De acordo com Parker, a diversidade dos sistemas culturais no Brasil é uma das características da sexualidade do brasileiro. Estes quadros culturais múltiplos expressam não só uma única realidade sexual, mas um conjunto de múltiplas realidades. Existe uma variedade de homossexualidades diferentes, ao invés de uma única e unificada. Tanto no Brasil, como em outros lugares, a sexualidade se expressa dentro de um contexto de poder e dominação. Para entender a homossexualidade masculina no Brasil, é necessário saber que trata-se de um conceito recente como categoria sexual. Diferenciar os conceitos de atividade e passividade dentro do universo da sexualidade: o comportamento masculino padrão e normal que a sociedade impõe tem que ser identificado com a atitude de atividade, enquanto o o comportamento feminino padrão e normal está ligado a passividade. Essa atribuição é fruto de um conjunto de normas intrínsecas na cultura da sociedade, ao invés de uma posição pensada e racionalizada por cada indivíduo. A diferença entre atividade/passividade está diretamente ligada ao comportamento de dominação/submissão e é a mais pura expressão do poder exercido pela classe dominante e machista. Da mesma maneira que se expressa nas relações entre pessoas de sexos opostos, vai se expressar nas relações de pessoas de mesmo sexo, onde se observa que é menos importante o sexo biológico do que os papéis de atividade e passividade exercidos.

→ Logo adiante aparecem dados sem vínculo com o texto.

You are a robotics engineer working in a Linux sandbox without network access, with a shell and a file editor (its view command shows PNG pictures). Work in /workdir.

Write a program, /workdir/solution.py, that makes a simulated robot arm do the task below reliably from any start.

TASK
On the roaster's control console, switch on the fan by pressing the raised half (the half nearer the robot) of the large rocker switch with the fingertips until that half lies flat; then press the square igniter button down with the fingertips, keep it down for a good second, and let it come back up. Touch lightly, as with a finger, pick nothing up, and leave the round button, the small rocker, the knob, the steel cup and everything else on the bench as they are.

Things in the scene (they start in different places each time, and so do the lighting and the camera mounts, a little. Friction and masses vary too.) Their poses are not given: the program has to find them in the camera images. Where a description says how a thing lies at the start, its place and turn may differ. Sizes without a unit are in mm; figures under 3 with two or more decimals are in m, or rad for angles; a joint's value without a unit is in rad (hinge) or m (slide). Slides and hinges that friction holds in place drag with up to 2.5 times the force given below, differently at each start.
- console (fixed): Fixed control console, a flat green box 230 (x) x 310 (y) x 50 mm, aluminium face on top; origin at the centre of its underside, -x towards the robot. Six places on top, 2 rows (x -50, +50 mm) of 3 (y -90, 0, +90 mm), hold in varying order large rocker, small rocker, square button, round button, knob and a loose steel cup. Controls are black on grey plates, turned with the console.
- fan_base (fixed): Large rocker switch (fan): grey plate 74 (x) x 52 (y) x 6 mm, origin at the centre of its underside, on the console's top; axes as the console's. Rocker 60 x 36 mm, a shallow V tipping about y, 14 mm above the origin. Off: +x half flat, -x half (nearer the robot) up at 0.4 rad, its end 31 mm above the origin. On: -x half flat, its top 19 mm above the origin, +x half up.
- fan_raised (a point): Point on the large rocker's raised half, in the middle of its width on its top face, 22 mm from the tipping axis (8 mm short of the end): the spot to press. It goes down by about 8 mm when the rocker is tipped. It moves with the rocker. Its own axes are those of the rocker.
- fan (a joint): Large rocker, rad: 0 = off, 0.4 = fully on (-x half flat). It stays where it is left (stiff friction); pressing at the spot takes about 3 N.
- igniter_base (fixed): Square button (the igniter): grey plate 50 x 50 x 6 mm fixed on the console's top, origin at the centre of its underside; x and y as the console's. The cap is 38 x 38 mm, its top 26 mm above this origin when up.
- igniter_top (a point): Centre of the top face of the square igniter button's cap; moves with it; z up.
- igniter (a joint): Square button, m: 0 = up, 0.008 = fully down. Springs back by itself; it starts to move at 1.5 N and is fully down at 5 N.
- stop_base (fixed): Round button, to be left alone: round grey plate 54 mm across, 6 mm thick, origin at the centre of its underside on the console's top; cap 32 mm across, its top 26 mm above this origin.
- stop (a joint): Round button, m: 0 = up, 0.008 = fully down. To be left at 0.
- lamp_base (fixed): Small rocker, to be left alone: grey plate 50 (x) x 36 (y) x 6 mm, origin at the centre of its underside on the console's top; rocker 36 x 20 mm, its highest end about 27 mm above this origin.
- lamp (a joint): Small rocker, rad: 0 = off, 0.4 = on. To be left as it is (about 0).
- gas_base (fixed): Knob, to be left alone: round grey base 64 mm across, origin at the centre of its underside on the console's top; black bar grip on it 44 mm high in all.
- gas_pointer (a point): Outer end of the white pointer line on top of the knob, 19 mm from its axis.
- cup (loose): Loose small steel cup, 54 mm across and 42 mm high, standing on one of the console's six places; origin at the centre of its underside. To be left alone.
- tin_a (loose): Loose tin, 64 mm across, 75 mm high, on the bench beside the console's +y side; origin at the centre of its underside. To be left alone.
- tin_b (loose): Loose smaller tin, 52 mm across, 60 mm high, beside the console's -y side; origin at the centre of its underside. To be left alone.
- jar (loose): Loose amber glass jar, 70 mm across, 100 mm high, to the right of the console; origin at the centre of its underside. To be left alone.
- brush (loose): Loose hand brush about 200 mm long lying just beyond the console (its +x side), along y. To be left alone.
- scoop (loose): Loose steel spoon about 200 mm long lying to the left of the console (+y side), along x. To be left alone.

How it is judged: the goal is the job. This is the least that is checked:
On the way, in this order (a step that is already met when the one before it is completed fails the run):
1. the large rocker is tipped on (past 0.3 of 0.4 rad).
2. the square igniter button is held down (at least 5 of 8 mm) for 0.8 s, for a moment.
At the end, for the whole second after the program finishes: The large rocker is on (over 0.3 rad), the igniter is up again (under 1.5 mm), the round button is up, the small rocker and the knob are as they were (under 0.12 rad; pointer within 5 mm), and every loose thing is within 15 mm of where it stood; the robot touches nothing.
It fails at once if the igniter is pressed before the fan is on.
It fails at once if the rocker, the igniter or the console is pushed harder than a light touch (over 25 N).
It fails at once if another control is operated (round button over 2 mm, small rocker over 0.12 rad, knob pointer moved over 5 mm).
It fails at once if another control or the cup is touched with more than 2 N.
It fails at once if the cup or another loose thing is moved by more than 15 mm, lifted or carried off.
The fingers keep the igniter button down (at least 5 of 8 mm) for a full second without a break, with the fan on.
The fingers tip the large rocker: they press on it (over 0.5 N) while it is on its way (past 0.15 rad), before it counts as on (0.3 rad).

Durante o filme podemos identificar as relações de passividade/atividade que são expostas por Parker: na relação de João com seus amigos Tabu, Laurita e seu filha, ele representa a figura paternal na casa, cuida da criança como se fosse dele, é praticamente o marido da Laurita, enquanto Tabu se veste como mulher e se coloca em uma posição de submissão na cena que diz sonhar em ter uma máquina Singer para costurar o uniforme de seu homem e ser sua esposa. Aparentemente na relação de João e Renatinho, dentro dos modelos estabelecidos, se espera que João tenha a atitude passiva (já que João se insinua perguntando se Renatinho queria uma preta de sua altura e pede para que sinta “os coxões da preta”) enquanto Renatinho tenha a atitude de atividade, entretanto os papéis se invertem, como se evidencia em uma cena de sexo entre eles.
É lamentável se dar conta de que após anos de luta pelos direitos a liberdade sexual, que ainda não foram conquistados na sua totalidade, a classe oprimida (homossexual) reproduza os mesmos padrões de relação entre seus indivíduos que eram estabelecidos pela classe opressora, criando uma segmentação e uma desarticulação. Onde um se acha menos bicha do que outro, mais ou menos afetado e que o preconceito e a discriminação continuem sendo disseminados entre aqueles que se dizem contra essas práticas.